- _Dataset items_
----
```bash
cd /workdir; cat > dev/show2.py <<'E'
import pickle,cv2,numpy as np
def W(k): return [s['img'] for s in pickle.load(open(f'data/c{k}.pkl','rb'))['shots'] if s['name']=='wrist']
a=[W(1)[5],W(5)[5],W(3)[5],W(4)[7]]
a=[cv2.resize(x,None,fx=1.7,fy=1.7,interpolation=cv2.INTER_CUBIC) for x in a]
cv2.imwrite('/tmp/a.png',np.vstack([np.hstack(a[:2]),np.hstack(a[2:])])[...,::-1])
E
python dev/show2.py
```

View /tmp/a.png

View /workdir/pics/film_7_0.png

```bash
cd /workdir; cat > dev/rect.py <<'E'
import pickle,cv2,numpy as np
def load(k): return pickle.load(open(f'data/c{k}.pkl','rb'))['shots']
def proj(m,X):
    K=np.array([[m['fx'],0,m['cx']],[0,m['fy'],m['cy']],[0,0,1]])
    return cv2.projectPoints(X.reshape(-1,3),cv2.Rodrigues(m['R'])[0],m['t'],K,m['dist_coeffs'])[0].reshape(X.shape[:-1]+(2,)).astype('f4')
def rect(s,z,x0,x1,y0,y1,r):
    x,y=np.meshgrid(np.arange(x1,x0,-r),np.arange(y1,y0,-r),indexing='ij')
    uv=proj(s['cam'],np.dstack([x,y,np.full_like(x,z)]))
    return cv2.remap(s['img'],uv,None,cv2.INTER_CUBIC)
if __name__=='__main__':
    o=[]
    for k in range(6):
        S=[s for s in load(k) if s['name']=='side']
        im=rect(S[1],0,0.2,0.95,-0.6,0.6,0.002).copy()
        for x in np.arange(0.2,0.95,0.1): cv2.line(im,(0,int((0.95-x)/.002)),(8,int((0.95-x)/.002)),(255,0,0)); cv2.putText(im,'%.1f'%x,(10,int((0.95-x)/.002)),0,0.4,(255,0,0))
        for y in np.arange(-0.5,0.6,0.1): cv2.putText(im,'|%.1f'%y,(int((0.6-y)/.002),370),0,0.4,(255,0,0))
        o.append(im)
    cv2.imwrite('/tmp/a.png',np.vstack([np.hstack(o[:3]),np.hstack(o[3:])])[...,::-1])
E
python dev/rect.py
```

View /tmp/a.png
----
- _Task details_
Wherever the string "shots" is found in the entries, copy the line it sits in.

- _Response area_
def W(k): return [s['img'] for s in pickle.load(open(f'data/c{k}.pkl','rb'))['shots'] if s['name']=='wrist']
def load(k): return pickle.load(open(f'data/c{k}.pkl','rb'))['shots']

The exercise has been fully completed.